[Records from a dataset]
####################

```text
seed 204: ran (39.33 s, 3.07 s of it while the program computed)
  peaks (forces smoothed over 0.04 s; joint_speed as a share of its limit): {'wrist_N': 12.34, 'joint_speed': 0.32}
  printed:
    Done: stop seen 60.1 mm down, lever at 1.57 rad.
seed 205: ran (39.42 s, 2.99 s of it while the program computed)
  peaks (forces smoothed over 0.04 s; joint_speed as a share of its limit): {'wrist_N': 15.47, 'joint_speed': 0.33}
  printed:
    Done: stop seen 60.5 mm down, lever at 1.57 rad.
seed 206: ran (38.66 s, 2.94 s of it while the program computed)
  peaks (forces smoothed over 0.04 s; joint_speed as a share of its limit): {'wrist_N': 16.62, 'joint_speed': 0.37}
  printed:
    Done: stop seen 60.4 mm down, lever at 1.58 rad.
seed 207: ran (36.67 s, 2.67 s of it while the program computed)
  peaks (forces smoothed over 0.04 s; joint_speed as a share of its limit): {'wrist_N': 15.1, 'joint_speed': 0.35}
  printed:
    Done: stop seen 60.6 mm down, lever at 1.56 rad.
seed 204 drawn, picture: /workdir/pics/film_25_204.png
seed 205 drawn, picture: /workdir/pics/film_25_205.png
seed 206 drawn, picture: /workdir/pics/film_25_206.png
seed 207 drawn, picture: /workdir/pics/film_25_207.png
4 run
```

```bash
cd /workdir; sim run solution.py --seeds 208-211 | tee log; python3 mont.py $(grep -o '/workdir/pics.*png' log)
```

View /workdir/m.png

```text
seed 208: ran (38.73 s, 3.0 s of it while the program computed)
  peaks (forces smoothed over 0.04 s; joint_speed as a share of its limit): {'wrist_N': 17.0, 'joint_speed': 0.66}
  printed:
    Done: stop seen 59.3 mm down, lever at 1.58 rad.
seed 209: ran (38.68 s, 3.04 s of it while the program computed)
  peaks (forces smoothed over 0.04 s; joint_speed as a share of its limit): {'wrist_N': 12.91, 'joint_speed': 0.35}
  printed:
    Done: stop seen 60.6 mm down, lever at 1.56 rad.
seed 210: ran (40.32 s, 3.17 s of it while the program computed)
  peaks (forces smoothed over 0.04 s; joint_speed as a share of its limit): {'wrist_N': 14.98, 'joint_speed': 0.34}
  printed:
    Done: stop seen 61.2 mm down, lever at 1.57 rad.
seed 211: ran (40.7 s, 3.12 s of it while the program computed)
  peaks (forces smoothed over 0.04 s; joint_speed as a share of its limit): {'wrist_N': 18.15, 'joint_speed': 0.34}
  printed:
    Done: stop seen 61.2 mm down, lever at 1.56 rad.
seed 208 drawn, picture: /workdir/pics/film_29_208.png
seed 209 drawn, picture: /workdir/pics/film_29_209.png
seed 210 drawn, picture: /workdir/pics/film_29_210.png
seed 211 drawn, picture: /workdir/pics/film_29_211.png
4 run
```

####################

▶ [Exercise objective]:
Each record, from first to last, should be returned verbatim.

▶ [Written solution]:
```text
seed 204: ran (39.33 s, 3.07 s of it while the program computed)
  peaks (forces smoothed over 0.04 s; joint_speed as a share of its limit): {'wrist_N': 12.34, 'joint_speed': 0.32}
  printed:
    Done: stop seen 60.1 mm down, lever at 1.57 rad.
seed 205: ran (39.42 s, 2.99 s of it while the program computed)
  peaks (forces smoothed over 0.04 s; joint_speed as a share of its limit): {'wrist_N': 15.47, 'joint_speed': 0.33}
  printed:
    Done: stop seen 60.5 mm down, lever at 1.57 rad.
seed 206: ran (38.66 s, 2.94 s of it while the program computed)
  peaks (forces smoothed over 0.04 s; joint_speed as a share of its limit): {'wrist_N': 16.62, 'joint_speed': 0.37}
  printed:
    Done: stop seen 60.4 mm down, lever at 1.58 rad.
seed 207: ran (36.67 s, 2.67 s of it while the program computed)
  peaks (forces smoothed over 0.04 s; joint_speed as a share of its limit): {'wrist_N': 15.1, 'joint_speed': 0.35}
  printed:
    Done: stop seen 60.6 mm down, lever at 1.56 rad.
seed 204 drawn, picture: /workdir/pics/film_25_204.png
seed 205 drawn, picture: /workdir/pics/film_25_205.png
seed 206 drawn, picture: /workdir/pics/film_25_206.png
seed 207 drawn, picture: /workdir/pics/film_25_207.png
4 run
```

```bash
cd /workdir; sim run solution.py --seeds 208-211 | tee log; python3 mont.py $(grep -o '/workdir/pics.*png' log)
```

View /workdir/m.png

```text
seed 208: ran (38.73 s, 3.0 s of it while the program computed)
  peaks (forces smoothed over 0.04 s; joint_speed as a share of its limit): {'wrist_N': 17.0, 'joint_speed': 0.66}
  printed:
    Done: stop seen 59.3 mm down, lever at 1.58 rad.
seed 209: ran (38.68 s, 3.04 s of it while the program computed)
  peaks (forces smoothed over 0.04 s; joint_speed as a share of its limit): {'wrist_N': 12.91, 'joint_speed': 0.35}
  printed:
    Done: stop seen 60.6 mm down, lever at 1.56 rad.
seed 210: ran (40.32 s, 3.17 s of it while the program computed)
  peaks (forces smoothed over 0.04 s; joint_speed as a share of its limit): {'wrist_N': 14.98, 'joint_speed': 0.34}
  printed:
    Done: stop seen 61.2 mm down, lever at 1.57 rad.
seed 211: ran (40.7 s, 3.12 s of it while the program computed)
  peaks (forces smoothed over 0.04 s; joint_speed as a share of its limit): {'wrist_N': 18.15, 'joint_speed': 0.34}
  printed:
    Done: stop seen 61.2 mm down, lever at 1.56 rad.
seed 208 drawn, picture: /workdir/pics/film_29_208.png
seed 209 drawn, picture: /workdir/pics/film_29_209.png
seed 210 drawn, picture: /workdir/pics/film_29_210.png
seed 211 drawn, picture: /workdir/pics/film_29_211.png
4 run
```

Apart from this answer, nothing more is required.